Супруги Шергуновы, полюбившие племянника, втайне от него покупали на эти невеликие деньги доллары, которые складывали к своим… Нет, скорее просовывали в бутылки из-под пива, батарея которых забивала один из углов лоджии. Доллары они копили последние пять лет, но держать баксы в коммерческом или государственном банке боялись — вдруг прогорит? Просто спрятать — вор, известно, всегда найдет. А вот попробуй догадаться, что денежные купюры хранятся в поллитровках темного стекла с пивными этикетками!
Племянник Валентин, не посвященный в эту тайну, и не догадался. И сдал ненужные в домашнем хозяйстве бутылки цыганам, подкатившим к дому на добитом «Запорожце» с прицепом. Цыгане платили за бутылку один рубль двадцать копеек, а в приемном пункте в двух автобусных остановках от дома бутылка принималась на четыре пятака дешевле. Предусмотрел Валентин и выгоду в экономии времени: пока дойдешь до этого приемного пункта! А если автобусом до него добираться, овчинка и вовсе выделки не стоит — цена билета пять рублей. И еще пятерка, если автобусом и возвращаться. Словом, с цыганами сплошная выгода получилась.

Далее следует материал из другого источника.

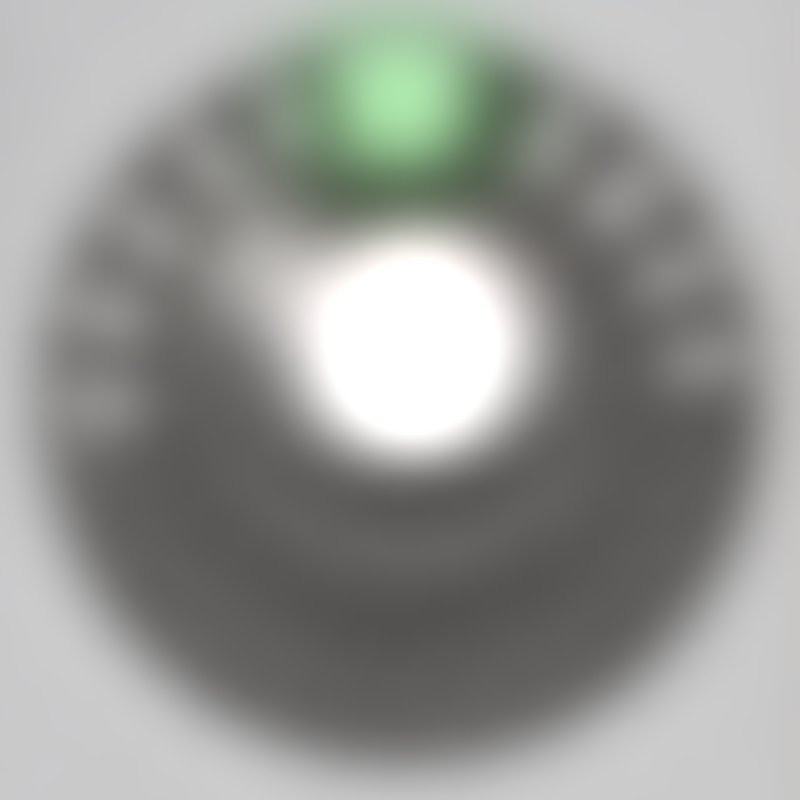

Но так он думал про себя, а перед дядей и тетей, пришедшими вечером с работы, просто выложил вырученные за сдачу бутылок деньги. Денег этих как раз хватало на покупку одного доллара. А сколько долларов было в бутылках, от которых Валентин очистил лоджию, супруги Шергуновы расскажут, может, Валентину после выздоровления — сейчас их, впавших в прострацию, лечат в одной из клиник Омска. Дядя, похоже, почти вылечился, поскольку вернул передачу, собранную ему племянником, с запиской: «Жри сам, чистильщик!»

МОЗАИКА
Кто не увлекался в детстве мозаикой? Игрой, вспомните, физически легкой, но интеллектуальной, на сообразительность, да к тому же развивающей наблюдательность и художественный вкус. Из разноцветных стеклышек, картонных или пластиковых фрагментов можно было составлять, подгоняя их один к другому, разнообразные картинки, а то и картины; и мозаичная тематика была необыкновенно широкой — от животных и человека до природных или индустриальных пейзажей. К набору мозаик прилагались иллюстрации, но можно было нафантазировать и собственные, к тому же частенько не задуманные, а произвольные, получающиеся как бы сами собой.
— Вот и у нас бог знает что выходит! — вздыхает глава семейства Чесноковых, показывая мне одну из «мозаик», сложенную на обеденном столе из множества по-разному рваных бумажных частичек. Рядом лежит новенькая и даже на взгляд хрустящая «иллюстрация». — Видите, — тыкает в нее, а затем в «мозаику» пальцем Илья Петрович, — и то, и не то.
И правда, внимательно приглядевшись, вижу, сравнивая, что пусть в мелких деталях, но рукотворный труд отличается от целехонького оригинала. Хотя все детали «мозаики», кажется, идеально подогнаны одна к другой.
— Слепила, слепила! — радостно кричит из-за своего детского столика в углу комнаты четырехлетняя Алена.
Илья Петрович, не забыв «иллюстрацию», бежит к дочери — сравнивать. Нет, не обманулась наследница: ее «мозаика» точь-в-точь совпадает с оригиналом. Только вот склеивание деталей папиросной бумагой еще впереди — дочка лишь правильно сложила бумажные обрывки, которых я насчитал около восьмидесяти.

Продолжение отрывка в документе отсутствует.